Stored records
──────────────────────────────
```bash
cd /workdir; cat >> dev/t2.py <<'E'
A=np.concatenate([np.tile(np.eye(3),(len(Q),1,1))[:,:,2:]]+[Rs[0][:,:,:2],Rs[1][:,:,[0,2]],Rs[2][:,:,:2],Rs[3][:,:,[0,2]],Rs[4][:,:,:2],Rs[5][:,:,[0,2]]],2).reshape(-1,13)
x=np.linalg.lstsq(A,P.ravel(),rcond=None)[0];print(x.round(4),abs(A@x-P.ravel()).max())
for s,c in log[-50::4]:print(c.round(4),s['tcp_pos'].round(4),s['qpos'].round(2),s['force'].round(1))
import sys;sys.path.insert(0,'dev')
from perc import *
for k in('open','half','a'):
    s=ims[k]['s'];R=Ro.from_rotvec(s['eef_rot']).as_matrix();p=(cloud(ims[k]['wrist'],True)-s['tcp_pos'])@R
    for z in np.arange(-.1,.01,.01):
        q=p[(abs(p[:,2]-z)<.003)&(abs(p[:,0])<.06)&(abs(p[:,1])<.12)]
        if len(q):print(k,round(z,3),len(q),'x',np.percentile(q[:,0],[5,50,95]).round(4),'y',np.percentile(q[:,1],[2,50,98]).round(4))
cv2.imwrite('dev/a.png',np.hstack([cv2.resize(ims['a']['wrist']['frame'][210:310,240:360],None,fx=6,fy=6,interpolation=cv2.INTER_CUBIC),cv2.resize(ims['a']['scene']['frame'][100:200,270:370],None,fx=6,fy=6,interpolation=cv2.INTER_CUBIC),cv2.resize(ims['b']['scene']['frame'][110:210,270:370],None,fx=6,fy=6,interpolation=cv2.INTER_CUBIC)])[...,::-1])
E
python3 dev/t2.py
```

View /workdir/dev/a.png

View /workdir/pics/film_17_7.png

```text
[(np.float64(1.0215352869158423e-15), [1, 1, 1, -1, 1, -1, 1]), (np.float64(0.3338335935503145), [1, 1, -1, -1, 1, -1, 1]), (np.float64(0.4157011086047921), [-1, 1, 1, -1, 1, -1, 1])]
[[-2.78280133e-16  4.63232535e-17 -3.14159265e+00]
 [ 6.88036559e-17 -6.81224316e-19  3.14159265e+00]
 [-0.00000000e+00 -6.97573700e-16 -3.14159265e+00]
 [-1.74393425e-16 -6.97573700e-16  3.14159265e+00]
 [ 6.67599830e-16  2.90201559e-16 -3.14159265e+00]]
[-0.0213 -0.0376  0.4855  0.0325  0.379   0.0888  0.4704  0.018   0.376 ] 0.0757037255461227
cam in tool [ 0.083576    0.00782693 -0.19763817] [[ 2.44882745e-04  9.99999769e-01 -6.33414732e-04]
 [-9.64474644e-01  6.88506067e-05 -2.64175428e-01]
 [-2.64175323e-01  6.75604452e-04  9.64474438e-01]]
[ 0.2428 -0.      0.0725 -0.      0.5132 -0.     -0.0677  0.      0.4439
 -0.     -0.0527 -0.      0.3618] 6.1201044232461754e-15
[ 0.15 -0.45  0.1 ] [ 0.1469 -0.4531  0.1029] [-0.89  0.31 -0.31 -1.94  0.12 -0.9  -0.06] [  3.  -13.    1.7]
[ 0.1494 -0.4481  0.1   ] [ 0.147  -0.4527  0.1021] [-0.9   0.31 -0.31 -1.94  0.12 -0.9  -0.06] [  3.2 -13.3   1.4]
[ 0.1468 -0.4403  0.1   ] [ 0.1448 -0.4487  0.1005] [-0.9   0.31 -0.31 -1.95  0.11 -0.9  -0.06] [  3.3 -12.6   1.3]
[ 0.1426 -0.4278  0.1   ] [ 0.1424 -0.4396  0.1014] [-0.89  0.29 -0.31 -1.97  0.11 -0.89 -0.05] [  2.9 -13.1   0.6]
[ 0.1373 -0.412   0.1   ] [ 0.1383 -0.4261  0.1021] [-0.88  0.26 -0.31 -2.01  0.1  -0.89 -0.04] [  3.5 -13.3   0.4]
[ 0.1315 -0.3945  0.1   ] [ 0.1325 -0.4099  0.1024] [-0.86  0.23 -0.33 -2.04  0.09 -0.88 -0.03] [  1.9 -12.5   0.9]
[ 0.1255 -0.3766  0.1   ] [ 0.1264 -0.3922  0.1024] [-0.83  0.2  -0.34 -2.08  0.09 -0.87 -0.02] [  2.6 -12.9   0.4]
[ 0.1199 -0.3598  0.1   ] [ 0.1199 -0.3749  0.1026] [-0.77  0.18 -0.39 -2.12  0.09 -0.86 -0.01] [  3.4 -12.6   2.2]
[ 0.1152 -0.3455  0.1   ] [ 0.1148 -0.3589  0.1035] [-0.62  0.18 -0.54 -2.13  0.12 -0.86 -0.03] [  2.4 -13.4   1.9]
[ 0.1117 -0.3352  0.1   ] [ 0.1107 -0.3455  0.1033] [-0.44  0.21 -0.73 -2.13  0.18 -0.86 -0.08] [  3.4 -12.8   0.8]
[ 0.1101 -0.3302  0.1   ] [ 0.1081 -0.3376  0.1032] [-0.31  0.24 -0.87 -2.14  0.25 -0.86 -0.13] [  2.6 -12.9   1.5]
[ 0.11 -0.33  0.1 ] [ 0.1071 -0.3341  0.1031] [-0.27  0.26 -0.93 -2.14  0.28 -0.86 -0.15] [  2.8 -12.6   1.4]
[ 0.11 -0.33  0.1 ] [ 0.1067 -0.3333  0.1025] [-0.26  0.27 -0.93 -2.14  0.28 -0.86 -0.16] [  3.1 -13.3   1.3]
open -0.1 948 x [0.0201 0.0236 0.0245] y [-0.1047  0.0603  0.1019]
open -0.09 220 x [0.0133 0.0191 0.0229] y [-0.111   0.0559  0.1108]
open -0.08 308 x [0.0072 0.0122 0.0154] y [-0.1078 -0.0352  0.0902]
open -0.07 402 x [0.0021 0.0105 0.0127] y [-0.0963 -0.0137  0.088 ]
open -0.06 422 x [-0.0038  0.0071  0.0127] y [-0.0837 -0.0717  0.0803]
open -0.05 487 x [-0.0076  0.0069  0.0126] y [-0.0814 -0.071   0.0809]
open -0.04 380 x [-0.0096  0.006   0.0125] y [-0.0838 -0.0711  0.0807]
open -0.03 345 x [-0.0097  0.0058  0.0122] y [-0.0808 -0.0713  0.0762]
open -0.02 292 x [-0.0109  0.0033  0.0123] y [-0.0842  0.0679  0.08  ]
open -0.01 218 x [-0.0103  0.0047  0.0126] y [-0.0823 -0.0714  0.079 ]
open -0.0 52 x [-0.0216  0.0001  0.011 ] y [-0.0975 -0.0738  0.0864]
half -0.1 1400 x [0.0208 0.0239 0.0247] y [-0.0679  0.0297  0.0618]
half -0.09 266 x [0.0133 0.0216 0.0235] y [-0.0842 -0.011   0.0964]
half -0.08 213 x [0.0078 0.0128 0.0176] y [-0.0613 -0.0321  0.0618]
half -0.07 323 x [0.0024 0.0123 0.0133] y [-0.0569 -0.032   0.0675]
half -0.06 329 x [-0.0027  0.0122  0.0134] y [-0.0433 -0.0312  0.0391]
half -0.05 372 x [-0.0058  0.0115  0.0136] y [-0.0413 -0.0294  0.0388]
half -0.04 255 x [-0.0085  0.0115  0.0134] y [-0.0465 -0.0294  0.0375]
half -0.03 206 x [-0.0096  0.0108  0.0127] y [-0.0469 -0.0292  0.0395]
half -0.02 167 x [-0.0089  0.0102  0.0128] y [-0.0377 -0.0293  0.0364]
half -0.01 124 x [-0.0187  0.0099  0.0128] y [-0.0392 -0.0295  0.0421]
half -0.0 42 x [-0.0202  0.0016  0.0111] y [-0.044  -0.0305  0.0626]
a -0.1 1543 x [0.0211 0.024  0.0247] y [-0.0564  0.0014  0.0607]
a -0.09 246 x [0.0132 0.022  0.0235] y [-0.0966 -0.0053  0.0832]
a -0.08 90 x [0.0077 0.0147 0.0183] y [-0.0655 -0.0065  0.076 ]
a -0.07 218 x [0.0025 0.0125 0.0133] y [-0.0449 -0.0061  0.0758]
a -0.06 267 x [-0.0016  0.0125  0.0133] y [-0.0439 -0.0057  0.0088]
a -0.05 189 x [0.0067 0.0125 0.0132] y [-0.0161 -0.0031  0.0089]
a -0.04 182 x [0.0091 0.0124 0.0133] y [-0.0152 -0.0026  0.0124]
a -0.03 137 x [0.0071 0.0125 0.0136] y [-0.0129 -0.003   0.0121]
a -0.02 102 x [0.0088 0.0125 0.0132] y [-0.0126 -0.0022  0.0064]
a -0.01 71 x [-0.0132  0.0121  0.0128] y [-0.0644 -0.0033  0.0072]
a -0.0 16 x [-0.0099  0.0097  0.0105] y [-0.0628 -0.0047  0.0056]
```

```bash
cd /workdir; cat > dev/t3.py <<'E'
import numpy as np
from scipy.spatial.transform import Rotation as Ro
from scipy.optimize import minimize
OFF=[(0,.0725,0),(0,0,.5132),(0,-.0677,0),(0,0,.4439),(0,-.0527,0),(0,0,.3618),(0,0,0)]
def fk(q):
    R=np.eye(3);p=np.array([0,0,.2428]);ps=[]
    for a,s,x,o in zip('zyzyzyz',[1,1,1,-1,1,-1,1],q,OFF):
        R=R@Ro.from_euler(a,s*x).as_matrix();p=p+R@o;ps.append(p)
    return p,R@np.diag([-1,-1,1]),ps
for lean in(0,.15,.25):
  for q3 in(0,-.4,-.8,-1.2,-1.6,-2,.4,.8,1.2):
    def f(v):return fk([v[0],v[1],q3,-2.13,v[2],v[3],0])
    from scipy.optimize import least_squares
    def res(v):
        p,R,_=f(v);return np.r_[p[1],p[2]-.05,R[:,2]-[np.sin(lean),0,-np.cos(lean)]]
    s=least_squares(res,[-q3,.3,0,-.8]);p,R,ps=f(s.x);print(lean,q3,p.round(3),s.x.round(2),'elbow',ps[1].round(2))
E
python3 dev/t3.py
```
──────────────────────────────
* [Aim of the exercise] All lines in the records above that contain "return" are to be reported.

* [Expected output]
    return p,R@np.diag([-1,-1,1]),ps
    def f(v):return fk([v[0],v[1],q3,-2.13,v[2],v[3],0])
        p,R,_=f(v);return np.r_[p[1],p[2]-.05,R[:,2]-[np.sin(lean),0,-np.cos(lean)]]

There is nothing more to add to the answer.